Contrast this with the Royal British Legion’s statement, published under the banner “what we remember” on their website: “The Legion advocates a specific type of Remembrance connected to the British Armed Forces, those who were killed, those who fought with them and alongside them.”

The red poppy is—and always has been—explicitly about remembering ‘our’ military dead, not all the victims of war. Not those killed in bombing raids. Not, on the whole, women. Not children. And certainly not the German, or Turkish, or Japanese, or Italian, or Afghan, or Iraqi people against whom British soldiers have fought.

It was because of all of these debates and disagreements that the Women’s Co-operative Guild finally settled on the white poppy as a new symbol of Remembrance in 1933. Unlike the red poppy, it commemorates all victims of war.

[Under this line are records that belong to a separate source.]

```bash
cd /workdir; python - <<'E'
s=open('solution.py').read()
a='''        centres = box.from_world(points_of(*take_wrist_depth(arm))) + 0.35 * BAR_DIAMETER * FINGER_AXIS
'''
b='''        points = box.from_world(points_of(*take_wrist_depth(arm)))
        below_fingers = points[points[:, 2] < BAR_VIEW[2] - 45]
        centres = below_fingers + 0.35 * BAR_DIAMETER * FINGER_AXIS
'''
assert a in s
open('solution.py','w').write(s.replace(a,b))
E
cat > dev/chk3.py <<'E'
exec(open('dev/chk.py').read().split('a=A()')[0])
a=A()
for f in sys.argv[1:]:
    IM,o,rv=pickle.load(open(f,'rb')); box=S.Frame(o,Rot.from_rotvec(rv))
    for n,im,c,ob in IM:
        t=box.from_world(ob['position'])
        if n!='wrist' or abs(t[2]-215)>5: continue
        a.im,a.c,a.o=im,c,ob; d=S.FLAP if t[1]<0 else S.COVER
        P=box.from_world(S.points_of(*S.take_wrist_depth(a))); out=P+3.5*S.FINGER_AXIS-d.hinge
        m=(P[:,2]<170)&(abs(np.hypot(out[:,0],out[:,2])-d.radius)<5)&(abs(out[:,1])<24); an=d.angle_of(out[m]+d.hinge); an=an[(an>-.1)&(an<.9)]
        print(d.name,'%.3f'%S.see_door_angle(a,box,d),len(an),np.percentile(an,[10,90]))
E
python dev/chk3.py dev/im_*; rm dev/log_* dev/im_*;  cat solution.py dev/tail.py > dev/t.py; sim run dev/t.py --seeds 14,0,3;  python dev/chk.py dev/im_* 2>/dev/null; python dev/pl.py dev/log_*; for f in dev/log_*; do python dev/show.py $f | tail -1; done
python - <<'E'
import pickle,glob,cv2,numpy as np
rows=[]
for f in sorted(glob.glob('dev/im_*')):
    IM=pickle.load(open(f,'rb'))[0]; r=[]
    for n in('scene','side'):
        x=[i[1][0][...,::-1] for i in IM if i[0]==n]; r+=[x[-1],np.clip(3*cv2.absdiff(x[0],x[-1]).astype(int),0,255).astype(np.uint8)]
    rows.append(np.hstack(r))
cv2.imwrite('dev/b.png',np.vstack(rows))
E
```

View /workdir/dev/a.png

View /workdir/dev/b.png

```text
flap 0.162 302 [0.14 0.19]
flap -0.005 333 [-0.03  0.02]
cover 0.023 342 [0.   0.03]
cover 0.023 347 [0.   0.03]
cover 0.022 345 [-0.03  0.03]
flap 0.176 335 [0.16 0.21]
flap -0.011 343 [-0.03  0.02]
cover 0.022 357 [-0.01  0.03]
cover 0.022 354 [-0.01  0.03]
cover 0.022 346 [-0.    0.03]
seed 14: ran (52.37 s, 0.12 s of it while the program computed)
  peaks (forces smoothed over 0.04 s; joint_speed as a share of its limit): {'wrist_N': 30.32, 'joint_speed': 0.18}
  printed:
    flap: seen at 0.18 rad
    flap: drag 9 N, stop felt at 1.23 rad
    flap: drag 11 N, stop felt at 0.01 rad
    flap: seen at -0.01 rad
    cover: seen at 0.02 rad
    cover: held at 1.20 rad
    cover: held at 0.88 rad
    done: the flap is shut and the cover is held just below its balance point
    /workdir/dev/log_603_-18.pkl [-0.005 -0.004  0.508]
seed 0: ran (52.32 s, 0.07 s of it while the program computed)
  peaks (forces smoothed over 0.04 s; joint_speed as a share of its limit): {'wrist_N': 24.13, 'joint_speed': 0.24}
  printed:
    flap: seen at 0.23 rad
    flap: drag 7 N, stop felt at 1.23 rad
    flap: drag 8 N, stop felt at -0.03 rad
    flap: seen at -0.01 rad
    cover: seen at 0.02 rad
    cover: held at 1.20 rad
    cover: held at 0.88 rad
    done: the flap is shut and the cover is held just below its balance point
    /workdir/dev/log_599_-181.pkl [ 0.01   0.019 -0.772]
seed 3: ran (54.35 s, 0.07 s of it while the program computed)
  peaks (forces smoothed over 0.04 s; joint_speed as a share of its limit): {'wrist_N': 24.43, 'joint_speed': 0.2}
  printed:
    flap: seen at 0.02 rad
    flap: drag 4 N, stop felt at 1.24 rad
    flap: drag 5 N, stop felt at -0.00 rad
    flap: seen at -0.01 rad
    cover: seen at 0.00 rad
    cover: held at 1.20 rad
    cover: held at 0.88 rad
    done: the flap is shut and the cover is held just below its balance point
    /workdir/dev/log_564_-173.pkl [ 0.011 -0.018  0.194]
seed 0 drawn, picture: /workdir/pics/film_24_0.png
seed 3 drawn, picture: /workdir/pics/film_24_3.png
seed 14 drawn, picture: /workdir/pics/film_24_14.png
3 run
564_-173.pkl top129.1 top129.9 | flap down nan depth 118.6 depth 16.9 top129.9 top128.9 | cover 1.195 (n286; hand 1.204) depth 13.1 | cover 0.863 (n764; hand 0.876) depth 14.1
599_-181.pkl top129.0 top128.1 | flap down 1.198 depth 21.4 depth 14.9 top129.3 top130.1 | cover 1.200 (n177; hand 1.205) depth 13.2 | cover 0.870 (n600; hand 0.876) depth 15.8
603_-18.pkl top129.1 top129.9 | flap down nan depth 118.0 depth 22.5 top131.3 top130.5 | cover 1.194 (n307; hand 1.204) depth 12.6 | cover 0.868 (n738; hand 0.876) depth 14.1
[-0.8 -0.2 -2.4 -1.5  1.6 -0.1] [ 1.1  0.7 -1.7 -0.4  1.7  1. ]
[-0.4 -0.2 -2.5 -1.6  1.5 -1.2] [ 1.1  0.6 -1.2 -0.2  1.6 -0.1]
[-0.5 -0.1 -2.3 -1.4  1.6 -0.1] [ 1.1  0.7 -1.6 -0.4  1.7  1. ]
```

So, if this debate is as old as Remembrance itself, why do so many feel that something has changed?

First, of course, something has changed. It’s certainly the case that poppies these days are more bling than they once were, more commercial in feel (as the Twitter account @giantpoppywatch documents).

And it’s certainly the case, as Michael Gove admitted in 2014, that the government wants to use the centenary of the First World War to re-write our national story about it, to teach us that, no, this isn’t a warning against a blundering ruling class but in fact “a just war.” It’s a convenient moment to make such a case, just as the last generation which fought in it is no longer able to respond.